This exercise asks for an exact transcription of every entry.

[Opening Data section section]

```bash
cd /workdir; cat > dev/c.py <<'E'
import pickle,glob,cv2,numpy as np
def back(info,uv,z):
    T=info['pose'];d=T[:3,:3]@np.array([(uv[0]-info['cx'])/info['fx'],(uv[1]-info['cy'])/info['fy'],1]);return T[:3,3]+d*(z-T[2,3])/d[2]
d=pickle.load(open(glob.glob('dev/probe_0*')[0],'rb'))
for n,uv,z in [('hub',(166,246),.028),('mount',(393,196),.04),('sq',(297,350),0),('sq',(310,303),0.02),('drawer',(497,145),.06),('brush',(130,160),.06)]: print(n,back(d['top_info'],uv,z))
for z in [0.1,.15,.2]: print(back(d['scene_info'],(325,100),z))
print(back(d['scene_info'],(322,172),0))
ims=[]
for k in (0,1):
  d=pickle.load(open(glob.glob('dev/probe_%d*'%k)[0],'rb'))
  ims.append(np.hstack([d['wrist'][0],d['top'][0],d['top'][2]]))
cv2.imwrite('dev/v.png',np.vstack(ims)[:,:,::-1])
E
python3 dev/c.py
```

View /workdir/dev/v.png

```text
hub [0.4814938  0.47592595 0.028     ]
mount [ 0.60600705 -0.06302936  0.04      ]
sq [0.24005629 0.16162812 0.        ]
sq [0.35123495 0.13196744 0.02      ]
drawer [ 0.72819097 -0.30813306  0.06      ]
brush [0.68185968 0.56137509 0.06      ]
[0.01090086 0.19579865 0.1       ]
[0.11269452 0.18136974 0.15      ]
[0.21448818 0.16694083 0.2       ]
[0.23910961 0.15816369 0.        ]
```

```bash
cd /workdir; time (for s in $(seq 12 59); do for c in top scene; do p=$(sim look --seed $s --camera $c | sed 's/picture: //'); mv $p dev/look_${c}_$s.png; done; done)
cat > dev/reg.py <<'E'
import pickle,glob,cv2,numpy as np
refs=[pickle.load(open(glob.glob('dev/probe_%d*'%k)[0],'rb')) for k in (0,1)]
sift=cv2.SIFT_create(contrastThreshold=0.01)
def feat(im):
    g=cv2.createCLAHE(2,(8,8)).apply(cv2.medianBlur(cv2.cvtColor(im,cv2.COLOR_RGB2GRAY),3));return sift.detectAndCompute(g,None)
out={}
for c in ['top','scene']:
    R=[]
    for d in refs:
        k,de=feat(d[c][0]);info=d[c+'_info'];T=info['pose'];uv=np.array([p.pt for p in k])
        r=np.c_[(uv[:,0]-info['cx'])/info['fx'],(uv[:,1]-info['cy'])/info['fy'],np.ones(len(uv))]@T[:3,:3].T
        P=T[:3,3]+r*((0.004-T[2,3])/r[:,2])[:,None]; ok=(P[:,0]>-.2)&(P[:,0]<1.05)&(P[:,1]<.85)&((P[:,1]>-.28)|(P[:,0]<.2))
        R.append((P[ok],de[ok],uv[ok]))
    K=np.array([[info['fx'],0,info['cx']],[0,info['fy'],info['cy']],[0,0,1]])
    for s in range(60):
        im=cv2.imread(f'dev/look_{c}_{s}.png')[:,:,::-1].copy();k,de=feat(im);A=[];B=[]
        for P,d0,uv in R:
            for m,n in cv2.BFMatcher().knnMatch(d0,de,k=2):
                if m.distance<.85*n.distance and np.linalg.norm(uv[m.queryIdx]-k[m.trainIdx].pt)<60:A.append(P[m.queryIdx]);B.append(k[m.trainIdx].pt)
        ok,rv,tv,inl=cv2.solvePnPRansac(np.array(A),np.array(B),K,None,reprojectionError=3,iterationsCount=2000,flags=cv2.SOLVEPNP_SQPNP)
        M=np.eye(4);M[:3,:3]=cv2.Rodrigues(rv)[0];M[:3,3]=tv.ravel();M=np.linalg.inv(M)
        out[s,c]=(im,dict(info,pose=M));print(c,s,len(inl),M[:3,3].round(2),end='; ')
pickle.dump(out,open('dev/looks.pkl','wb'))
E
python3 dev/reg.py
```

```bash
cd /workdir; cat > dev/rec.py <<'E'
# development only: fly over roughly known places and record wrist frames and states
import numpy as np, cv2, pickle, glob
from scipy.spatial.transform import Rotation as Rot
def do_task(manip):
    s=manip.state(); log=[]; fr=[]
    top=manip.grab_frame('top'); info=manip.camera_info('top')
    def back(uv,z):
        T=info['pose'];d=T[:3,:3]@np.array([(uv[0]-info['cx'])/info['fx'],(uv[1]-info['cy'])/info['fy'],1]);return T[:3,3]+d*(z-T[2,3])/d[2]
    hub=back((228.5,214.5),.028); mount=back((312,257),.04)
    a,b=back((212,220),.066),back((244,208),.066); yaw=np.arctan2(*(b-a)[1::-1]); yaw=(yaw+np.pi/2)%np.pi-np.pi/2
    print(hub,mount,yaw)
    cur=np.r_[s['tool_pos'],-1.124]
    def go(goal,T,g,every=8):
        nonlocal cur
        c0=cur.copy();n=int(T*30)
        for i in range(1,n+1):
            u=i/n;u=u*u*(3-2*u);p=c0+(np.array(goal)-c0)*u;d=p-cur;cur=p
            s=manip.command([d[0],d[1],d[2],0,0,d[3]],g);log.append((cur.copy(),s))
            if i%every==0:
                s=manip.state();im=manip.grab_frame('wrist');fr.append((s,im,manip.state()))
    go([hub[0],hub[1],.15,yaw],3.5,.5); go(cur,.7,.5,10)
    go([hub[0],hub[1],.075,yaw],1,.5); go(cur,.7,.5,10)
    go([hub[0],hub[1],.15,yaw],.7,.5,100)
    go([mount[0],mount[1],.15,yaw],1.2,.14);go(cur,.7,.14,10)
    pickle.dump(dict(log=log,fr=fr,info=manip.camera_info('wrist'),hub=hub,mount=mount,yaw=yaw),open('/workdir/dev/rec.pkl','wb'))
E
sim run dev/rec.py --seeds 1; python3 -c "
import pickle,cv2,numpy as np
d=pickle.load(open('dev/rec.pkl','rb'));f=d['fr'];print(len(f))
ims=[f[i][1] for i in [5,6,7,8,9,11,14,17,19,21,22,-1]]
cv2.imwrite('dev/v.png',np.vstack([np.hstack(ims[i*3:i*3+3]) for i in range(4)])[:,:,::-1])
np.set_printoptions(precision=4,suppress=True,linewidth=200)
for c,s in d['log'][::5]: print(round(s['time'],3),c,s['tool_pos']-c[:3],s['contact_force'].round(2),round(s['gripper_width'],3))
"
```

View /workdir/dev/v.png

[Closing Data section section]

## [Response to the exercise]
```bash
cd /workdir; cat > dev/c.py <<'E'
import pickle,glob,cv2,numpy as np
def back(info,uv,z):
    T=info['pose'];d=T[:3,:3]@np.array([(uv[0]-info['cx'])/info['fx'],(uv[1]-info['cy'])/info['fy'],1]);return T[:3,3]+d*(z-T[2,3])/d[2]
d=pickle.load(open(glob.glob('dev/probe_0*')[0],'rb'))
for n,uv,z in [('hub',(166,246),.028),('mount',(393,196),.04),('sq',(297,350),0),('sq',(310,303),0.02),('drawer',(497,145),.06),('brush',(130,160),.06)]: print(n,back(d['top_info'],uv,z))
for z in [0.1,.15,.2]: print(back(d['scene_info'],(325,100),z))
print(back(d['scene_info'],(322,172),0))
ims=[]
for k in (0,1):
  d=pickle.load(open(glob.glob('dev/probe_%d*'%k)[0],'rb'))
  ims.append(np.hstack([d['wrist'][0],d['top'][0],d['top'][2]]))
cv2.imwrite('dev/v.png',np.vstack(ims)[:,:,::-1])
E
python3 dev/c.py
```

View /workdir/dev/v.png

```text
hub [0.4814938  0.47592595 0.028     ]
mount [ 0.60600705 -0.06302936  0.04      ]
sq [0.24005629 0.16162812 0.        ]
sq [0.35123495 0.13196744 0.02      ]
drawer [ 0.72819097 -0.30813306  0.06      ]
brush [0.68185968 0.56137509 0.06      ]
[0.01090086 0.19579865 0.1       ]
[0.11269452 0.18136974 0.15      ]
[0.21448818 0.16694083 0.2       ]
[0.23910961 0.15816369 0.        ]
```

```bash
cd /workdir; time (for s in $(seq 12 59); do for c in top scene; do p=$(sim look --seed $s --camera $c | sed 's/picture: //'); mv $p dev/look_${c}_$s.png; done; done)
cat > dev/reg.py <<'E'
import pickle,glob,cv2,numpy as np
refs=[pickle.load(open(glob.glob('dev/probe_%d*'%k)[0],'rb')) for k in (0,1)]
sift=cv2.SIFT_create(contrastThreshold=0.01)
def feat(im):
    g=cv2.createCLAHE(2,(8,8)).apply(cv2.medianBlur(cv2.cvtColor(im,cv2.COLOR_RGB2GRAY),3));return sift.detectAndCompute(g,None)
out={}
for c in ['top','scene']:
    R=[]
    for d in refs:
        k,de=feat(d[c][0]);info=d[c+'_info'];T=info['pose'];uv=np.array([p.pt for p in k])
        r=np.c_[(uv[:,0]-info['cx'])/info['fx'],(uv[:,1]-info['cy'])/info['fy'],np.ones(len(uv))]@T[:3,:3].T
        P=T[:3,3]+r*((0.004-T[2,3])/r[:,2])[:,None]; ok=(P[:,0]>-.2)&(P[:,0]<1.05)&(P[:,1]<.85)&((P[:,1]>-.28)|(P[:,0]<.2))
        R.append((P[ok],de[ok],uv[ok]))
    K=np.array([[info['fx'],0,info['cx']],[0,info['fy'],info['cy']],[0,0,1]])
    for s in range(60):
        im=cv2.imread(f'dev/look_{c}_{s}.png')[:,:,::-1].copy();k,de=feat(im);A=[];B=[]
        for P,d0,uv in R:
            for m,n in cv2.BFMatcher().knnMatch(d0,de,k=2):
                if m.distance<.85*n.distance and np.linalg.norm(uv[m.queryIdx]-k[m.trainIdx].pt)<60:A.append(P[m.queryIdx]);B.append(k[m.trainIdx].pt)
        ok,rv,tv,inl=cv2.solvePnPRansac(np.array(A),np.array(B),K,None,reprojectionError=3,iterationsCount=2000,flags=cv2.SOLVEPNP_SQPNP)
        M=np.eye(4);M[:3,:3]=cv2.Rodrigues(rv)[0];M[:3,3]=tv.ravel();M=np.linalg.inv(M)
        out[s,c]=(im,dict(info,pose=M));print(c,s,len(inl),M[:3,3].round(2),end='; ')
pickle.dump(out,open('dev/looks.pkl','wb'))
E
python3 dev/reg.py
```

```bash
cd /workdir; cat > dev/rec.py <<'E'
# development only: fly over roughly known places and record wrist frames and states
import numpy as np, cv2, pickle, glob
from scipy.spatial.transform import Rotation as Rot
def do_task(manip):
    s=manip.state(); log=[]; fr=[]
    top=manip.grab_frame('top'); info=manip.camera_info('top')
    def back(uv,z):
        T=info['pose'];d=T[:3,:3]@np.array([(uv[0]-info['cx'])/info['fx'],(uv[1]-info['cy'])/info['fy'],1]);return T[:3,3]+d*(z-T[2,3])/d[2]
    hub=back((228.5,214.5),.028); mount=back((312,257),.04)
    a,b=back((212,220),.066),back((244,208),.066); yaw=np.arctan2(*(b-a)[1::-1]); yaw=(yaw+np.pi/2)%np.pi-np.pi/2
    print(hub,mount,yaw)
    cur=np.r_[s['tool_pos'],-1.124]
    def go(goal,T,g,every=8):
        nonlocal cur
        c0=cur.copy();n=int(T*30)
        for i in range(1,n+1):
            u=i/n;u=u*u*(3-2*u);p=c0+(np.array(goal)-c0)*u;d=p-cur;cur=p
            s=manip.command([d[0],d[1],d[2],0,0,d[3]],g);log.append((cur.copy(),s))
            if i%every==0:
                s=manip.state();im=manip.grab_frame('wrist');fr.append((s,im,manip.state()))
    go([hub[0],hub[1],.15,yaw],3.5,.5); go(cur,.7,.5,10)
    go([hub[0],hub[1],.075,yaw],1,.5); go(cur,.7,.5,10)
    go([hub[0],hub[1],.15,yaw],.7,.5,100)
    go([mount[0],mount[1],.15,yaw],1.2,.14);go(cur,.7,.14,10)
    pickle.dump(dict(log=log,fr=fr,info=manip.camera_info('wrist'),hub=hub,mount=mount,yaw=yaw),open('/workdir/dev/rec.pkl','wb'))
E
sim run dev/rec.py --seeds 1; python3 -c "
import pickle,cv2,numpy as np
d=pickle.load(open('dev/rec.pkl','rb'));f=d['fr'];print(len(f))
ims=[f[i][1] for i in [5,6,7,8,9,11,14,17,19,21,22,-1]]
cv2.imwrite('dev/v.png',np.vstack([np.hstack(ims[i*3:i*3+3]) for i in range(4)])[:,:,::-1])
np.set_printoptions(precision=4,suppress=True,linewidth=200)
for c,s in d['log'][::5]: print(round(s['time'],3),c,s['tool_pos']-c[:3],s['contact_force'].round(2),round(s['gripper_width'],3))
"
```

View /workdir/dev/v.png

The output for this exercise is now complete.